Trying to smile seemed to difficult but I didn't feel like crying either. Instead I simply wandered around the room, thinking of my past. Not just with Alphonse, but with my father, with my mother...I'd never felt so sad before and yet so calm. And then I looked on his bed and saw something I hadn't noticed before. Alphonse's white violin case sat on the bed. I sat down on his bed and ran a hand over the white wood. I opened the case carefully. Inside, sitting in a bed of white satin, sat his pure white violin and bow. With tentative hands, I picked up the violin and the bow and put the violin to my neck, the way I'd seen Alphonse do it. I held the bow with hands that fumbled, and I ran it against the strings of the violin. A screeching sort of noise came out and with a bark of laughter, I pulled the violin away.

"Well, if you were expecting to be a musical genius, I'd say you were sorely mistaken." Lily's voice came from the doorway and I looked up with a smile.
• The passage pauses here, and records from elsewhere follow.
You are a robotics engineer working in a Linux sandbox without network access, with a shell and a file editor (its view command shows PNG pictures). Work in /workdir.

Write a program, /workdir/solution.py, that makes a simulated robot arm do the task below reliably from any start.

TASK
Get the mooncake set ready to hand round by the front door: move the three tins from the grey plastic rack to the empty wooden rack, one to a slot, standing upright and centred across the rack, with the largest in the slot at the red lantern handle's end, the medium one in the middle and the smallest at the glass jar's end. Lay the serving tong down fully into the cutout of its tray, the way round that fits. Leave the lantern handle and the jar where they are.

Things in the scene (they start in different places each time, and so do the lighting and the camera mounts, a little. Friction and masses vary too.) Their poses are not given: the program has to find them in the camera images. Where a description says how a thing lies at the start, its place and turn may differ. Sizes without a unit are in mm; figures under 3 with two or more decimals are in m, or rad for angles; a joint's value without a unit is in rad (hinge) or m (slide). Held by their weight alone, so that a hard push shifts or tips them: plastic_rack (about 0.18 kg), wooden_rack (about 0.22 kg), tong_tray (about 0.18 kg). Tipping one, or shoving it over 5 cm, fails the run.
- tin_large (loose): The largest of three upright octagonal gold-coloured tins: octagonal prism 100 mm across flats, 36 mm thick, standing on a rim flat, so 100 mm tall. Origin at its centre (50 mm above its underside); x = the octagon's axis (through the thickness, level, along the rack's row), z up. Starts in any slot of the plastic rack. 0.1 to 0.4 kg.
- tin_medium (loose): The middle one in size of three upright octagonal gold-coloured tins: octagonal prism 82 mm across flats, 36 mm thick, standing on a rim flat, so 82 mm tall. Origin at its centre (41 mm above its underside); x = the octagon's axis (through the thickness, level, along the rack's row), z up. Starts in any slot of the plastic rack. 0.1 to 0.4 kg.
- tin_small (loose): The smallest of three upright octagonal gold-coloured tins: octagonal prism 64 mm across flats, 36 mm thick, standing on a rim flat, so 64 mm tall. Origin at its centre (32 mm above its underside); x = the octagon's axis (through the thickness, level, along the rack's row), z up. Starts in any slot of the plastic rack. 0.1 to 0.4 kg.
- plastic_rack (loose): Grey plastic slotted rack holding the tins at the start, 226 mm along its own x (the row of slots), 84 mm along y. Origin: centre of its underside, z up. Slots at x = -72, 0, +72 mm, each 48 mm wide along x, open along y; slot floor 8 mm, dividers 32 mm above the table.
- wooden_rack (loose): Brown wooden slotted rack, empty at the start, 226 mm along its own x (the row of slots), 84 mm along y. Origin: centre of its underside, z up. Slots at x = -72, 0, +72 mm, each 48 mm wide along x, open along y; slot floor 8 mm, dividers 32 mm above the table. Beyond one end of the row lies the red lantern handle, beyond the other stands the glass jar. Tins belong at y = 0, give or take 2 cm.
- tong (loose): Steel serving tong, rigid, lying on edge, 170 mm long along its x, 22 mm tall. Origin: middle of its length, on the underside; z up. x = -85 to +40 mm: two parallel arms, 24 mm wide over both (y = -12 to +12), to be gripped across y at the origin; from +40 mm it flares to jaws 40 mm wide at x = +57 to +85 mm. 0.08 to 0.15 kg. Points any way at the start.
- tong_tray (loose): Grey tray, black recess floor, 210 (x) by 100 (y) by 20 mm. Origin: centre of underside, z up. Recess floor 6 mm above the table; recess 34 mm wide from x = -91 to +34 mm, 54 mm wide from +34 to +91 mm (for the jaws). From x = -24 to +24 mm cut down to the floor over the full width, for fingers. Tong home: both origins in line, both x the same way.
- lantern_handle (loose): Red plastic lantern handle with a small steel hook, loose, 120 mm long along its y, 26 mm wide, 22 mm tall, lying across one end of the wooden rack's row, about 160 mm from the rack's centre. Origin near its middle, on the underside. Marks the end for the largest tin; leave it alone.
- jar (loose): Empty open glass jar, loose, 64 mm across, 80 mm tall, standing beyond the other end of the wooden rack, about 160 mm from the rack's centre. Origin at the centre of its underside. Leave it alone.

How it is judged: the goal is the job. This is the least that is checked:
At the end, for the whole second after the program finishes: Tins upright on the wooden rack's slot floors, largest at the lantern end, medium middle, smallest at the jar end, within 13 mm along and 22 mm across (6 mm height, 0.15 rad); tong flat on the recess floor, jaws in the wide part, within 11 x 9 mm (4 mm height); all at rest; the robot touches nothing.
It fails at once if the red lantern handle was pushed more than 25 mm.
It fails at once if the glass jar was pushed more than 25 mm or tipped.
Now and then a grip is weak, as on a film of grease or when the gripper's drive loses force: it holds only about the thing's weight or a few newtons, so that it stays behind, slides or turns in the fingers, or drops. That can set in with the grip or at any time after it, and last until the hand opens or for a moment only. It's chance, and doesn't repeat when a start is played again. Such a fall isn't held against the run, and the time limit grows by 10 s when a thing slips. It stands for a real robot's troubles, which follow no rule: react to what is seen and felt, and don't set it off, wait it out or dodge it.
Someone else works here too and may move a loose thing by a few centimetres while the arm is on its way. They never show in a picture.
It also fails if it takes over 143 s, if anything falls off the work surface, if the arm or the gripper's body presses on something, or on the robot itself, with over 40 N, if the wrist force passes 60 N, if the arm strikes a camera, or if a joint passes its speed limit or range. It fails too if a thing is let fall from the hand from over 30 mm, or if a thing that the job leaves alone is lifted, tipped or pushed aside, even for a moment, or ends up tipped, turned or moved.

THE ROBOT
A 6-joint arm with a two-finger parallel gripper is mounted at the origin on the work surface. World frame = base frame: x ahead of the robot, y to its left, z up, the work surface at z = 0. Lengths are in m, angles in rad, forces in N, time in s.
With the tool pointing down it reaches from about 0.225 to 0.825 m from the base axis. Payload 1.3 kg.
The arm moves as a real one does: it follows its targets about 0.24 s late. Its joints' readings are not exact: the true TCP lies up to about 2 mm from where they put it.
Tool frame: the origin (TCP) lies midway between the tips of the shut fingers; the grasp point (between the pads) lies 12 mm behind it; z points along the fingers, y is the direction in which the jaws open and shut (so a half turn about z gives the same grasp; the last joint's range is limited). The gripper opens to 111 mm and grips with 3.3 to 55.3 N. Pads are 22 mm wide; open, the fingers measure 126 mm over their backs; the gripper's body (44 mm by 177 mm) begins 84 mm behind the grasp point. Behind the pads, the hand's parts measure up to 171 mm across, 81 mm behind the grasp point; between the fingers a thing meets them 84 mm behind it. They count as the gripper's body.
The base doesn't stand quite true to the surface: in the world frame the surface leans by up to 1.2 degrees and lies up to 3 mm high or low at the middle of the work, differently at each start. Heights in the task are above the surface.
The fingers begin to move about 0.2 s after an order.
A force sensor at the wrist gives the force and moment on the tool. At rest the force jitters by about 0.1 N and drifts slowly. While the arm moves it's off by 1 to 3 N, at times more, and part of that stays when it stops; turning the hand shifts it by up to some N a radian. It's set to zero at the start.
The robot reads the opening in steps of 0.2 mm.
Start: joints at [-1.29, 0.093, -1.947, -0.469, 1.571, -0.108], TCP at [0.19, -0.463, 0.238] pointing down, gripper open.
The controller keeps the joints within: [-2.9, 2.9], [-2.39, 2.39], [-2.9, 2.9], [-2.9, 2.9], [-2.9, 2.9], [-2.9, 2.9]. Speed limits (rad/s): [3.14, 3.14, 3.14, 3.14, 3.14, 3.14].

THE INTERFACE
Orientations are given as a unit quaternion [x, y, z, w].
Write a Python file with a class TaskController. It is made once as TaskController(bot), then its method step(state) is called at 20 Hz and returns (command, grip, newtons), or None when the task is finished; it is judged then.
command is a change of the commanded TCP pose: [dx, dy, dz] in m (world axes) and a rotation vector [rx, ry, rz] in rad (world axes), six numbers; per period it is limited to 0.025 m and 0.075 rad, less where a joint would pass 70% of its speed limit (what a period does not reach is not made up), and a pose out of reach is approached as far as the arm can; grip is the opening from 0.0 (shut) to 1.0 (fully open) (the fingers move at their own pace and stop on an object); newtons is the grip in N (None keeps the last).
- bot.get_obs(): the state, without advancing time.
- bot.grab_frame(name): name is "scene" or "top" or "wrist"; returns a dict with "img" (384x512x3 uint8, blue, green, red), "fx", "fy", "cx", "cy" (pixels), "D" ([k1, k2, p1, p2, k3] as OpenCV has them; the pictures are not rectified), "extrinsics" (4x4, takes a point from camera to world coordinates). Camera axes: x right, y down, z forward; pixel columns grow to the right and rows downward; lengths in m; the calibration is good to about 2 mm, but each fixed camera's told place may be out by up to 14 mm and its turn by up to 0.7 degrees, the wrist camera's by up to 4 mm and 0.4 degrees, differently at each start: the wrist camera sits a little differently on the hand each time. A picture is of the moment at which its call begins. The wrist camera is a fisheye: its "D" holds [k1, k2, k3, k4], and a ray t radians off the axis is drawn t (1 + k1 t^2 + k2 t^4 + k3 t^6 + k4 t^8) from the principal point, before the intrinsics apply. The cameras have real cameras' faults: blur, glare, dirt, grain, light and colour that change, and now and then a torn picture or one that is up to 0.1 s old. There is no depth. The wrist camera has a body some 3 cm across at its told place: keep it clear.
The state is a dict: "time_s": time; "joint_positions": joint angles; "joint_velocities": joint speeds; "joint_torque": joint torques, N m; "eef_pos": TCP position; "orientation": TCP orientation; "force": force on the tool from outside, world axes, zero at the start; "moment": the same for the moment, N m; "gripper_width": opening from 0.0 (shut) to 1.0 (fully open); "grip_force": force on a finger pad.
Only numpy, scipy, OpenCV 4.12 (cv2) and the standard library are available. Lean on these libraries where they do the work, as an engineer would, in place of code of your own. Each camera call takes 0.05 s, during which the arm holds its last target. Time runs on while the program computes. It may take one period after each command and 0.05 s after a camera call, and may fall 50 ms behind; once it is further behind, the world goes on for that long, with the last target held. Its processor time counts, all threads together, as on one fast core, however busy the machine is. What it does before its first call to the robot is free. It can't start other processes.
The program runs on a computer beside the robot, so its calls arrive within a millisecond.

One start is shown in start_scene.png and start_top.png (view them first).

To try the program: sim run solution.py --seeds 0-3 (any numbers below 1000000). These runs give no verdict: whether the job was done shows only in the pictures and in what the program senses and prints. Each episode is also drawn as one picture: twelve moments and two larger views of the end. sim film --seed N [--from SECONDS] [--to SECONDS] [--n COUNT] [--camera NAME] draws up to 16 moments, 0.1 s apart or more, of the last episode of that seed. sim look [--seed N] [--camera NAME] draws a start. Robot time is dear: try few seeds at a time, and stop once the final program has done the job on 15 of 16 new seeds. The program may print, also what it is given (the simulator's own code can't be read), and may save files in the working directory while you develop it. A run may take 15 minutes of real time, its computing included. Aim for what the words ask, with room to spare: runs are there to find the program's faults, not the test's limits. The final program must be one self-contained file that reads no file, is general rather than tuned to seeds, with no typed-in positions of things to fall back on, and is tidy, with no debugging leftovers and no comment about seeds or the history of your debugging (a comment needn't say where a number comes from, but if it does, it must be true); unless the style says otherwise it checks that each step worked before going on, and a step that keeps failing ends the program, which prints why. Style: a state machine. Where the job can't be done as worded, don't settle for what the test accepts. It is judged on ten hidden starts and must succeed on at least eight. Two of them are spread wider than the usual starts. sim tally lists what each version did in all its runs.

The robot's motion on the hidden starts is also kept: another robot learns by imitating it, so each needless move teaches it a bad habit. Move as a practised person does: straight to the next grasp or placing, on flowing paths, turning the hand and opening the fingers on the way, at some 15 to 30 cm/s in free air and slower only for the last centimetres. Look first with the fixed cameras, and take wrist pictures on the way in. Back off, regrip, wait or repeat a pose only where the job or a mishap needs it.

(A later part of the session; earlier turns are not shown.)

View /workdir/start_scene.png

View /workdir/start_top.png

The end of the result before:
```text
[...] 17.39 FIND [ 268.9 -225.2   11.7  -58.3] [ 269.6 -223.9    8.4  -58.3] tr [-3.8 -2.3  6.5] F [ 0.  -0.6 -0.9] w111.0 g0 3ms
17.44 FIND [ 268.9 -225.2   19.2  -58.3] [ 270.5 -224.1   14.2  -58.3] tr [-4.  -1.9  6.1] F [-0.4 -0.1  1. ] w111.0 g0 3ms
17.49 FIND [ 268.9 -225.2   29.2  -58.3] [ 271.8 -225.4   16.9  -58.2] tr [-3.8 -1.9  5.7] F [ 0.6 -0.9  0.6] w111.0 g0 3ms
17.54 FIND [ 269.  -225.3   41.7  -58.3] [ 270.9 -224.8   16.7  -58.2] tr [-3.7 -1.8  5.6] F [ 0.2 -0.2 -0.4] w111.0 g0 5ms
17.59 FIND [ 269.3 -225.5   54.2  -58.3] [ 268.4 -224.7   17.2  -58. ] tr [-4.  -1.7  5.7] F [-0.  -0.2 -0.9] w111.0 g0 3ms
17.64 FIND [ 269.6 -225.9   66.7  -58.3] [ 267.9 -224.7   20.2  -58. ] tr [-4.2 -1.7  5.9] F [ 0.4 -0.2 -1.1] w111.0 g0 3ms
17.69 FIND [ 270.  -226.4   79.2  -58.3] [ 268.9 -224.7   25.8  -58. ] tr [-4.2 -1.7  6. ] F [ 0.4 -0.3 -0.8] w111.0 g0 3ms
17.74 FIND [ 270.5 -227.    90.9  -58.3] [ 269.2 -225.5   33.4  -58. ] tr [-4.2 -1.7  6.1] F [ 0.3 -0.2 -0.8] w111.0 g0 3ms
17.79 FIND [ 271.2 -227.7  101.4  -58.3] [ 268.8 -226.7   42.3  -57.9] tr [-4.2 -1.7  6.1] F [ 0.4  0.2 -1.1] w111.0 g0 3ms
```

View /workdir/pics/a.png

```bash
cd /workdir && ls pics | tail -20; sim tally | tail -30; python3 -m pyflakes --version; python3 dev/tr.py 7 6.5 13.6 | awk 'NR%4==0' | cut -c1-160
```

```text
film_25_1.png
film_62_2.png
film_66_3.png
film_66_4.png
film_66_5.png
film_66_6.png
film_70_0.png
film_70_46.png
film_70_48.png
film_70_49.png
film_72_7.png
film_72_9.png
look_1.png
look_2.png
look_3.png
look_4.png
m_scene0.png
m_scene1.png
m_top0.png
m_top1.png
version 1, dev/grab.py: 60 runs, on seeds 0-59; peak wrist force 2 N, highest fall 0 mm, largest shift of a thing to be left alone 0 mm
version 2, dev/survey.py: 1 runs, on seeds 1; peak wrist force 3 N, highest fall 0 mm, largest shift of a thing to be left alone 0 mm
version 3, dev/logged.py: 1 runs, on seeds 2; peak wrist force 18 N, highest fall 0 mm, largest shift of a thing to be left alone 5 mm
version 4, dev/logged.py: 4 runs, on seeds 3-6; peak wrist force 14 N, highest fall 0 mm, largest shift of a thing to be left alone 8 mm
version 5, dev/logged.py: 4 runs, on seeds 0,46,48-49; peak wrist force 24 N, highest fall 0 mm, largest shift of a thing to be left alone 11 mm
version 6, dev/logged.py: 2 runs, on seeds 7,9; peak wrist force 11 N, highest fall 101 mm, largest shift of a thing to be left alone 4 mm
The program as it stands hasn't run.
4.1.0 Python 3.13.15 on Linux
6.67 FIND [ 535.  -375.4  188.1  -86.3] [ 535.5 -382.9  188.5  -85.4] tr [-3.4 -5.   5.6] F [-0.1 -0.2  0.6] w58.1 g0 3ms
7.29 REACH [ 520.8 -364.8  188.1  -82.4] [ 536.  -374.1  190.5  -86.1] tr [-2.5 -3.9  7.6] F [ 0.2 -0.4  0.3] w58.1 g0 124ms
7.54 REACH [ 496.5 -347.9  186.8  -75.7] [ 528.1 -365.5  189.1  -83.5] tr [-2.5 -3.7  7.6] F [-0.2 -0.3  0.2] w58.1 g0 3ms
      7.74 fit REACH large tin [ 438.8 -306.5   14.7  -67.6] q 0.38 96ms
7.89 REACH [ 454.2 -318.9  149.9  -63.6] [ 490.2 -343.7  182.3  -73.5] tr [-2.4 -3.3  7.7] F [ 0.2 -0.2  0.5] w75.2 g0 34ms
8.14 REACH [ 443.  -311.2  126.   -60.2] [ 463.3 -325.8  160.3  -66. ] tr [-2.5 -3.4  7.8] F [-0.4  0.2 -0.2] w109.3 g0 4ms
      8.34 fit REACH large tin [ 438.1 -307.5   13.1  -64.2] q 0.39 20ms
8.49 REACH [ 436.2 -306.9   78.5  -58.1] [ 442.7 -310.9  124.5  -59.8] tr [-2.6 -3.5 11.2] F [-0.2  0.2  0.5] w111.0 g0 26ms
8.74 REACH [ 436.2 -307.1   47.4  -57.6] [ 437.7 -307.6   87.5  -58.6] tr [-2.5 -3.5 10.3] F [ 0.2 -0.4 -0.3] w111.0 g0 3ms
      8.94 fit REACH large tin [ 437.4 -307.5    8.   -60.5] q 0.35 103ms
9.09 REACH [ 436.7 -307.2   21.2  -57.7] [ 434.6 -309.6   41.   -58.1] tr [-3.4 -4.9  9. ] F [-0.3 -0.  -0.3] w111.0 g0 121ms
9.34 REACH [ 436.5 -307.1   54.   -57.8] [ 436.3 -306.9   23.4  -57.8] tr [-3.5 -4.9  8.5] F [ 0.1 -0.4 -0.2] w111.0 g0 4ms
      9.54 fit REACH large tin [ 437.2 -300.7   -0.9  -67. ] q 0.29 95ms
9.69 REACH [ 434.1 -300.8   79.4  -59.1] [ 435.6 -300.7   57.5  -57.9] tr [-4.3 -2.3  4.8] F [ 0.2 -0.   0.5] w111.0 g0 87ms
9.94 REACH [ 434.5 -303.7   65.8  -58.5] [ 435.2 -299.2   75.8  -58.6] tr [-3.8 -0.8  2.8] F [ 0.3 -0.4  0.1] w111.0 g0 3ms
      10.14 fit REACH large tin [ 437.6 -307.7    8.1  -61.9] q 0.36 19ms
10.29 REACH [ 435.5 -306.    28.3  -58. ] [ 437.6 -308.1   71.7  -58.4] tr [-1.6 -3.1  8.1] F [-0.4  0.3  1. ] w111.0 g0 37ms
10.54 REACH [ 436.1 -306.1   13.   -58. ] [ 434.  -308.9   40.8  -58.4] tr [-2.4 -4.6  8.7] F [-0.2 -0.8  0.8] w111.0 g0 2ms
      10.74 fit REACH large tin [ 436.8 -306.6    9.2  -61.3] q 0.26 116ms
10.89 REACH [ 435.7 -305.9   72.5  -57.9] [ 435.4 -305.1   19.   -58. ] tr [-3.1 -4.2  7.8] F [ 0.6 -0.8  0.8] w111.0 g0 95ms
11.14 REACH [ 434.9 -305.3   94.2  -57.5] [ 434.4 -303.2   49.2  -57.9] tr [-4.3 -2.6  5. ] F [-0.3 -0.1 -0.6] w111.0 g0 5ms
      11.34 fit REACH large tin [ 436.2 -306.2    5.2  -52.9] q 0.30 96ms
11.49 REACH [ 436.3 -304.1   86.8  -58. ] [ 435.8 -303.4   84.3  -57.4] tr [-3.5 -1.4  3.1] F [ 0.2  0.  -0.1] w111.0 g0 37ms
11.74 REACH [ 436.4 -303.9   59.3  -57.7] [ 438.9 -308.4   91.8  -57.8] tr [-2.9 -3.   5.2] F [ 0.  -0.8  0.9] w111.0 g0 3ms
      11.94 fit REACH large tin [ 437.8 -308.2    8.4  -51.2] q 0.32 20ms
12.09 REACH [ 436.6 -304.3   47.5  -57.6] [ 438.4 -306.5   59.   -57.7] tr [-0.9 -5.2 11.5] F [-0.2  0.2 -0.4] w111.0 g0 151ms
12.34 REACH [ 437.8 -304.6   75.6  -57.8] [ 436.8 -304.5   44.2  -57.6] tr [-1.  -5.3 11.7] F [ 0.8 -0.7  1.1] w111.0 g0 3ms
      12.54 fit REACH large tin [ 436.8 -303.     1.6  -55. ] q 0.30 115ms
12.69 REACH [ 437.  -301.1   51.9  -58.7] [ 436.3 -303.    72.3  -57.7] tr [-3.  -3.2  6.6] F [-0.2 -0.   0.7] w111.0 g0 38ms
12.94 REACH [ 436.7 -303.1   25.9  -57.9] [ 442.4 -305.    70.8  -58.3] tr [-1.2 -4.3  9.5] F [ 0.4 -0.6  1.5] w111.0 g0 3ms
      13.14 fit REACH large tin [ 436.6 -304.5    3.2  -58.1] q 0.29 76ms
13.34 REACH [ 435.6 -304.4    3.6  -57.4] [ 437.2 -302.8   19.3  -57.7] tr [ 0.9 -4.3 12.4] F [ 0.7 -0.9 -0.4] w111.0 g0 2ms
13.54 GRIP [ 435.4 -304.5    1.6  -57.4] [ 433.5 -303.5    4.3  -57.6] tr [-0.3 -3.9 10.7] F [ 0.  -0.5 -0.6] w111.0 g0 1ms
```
"Oh I know. I just wanted to see how I'd do." Looking back to the violin, I said on an impulse, "you know, I think I'll take this with me. I think I'd like to learn how to play."

Lily did not go any farther into the room. Her black dress constrasted strangely with the white walls. Then I looked down at myself. How odd I must look, too. The only black object in a place of pure white. Strange, that was. When I'd first met Alphonse, that had almost seemed to me how it was. I was flawed, I was distraught, with a black heart and I'd entered upon a place of pure white, a place of innocence. I knew that the fact that Alphonse was no longer innocent was another burden I must place on my shoulders. I did not let that hurt me, however. "That is a wonderful violin," Lily told me, "and I'm sure you'd pick it up quickly. We can get you lessons, if you'd like," she said.

"I'd like that very much," I answered. I looked down. "I think that maybe if I learn how to play it...and I learn how to play the song Alphonse played for me...maybe he'll come home to me, then. Maybe if I play it loud enough, he will hear it and return to me."

There were tears in Lily's eyes. "I'd like to think that, too," she told me. There was a silence. "Well," she started and clasped her hands together. "To London?"

I took a deep breath and looked her straight in the face, squaring my shoulders. "To London."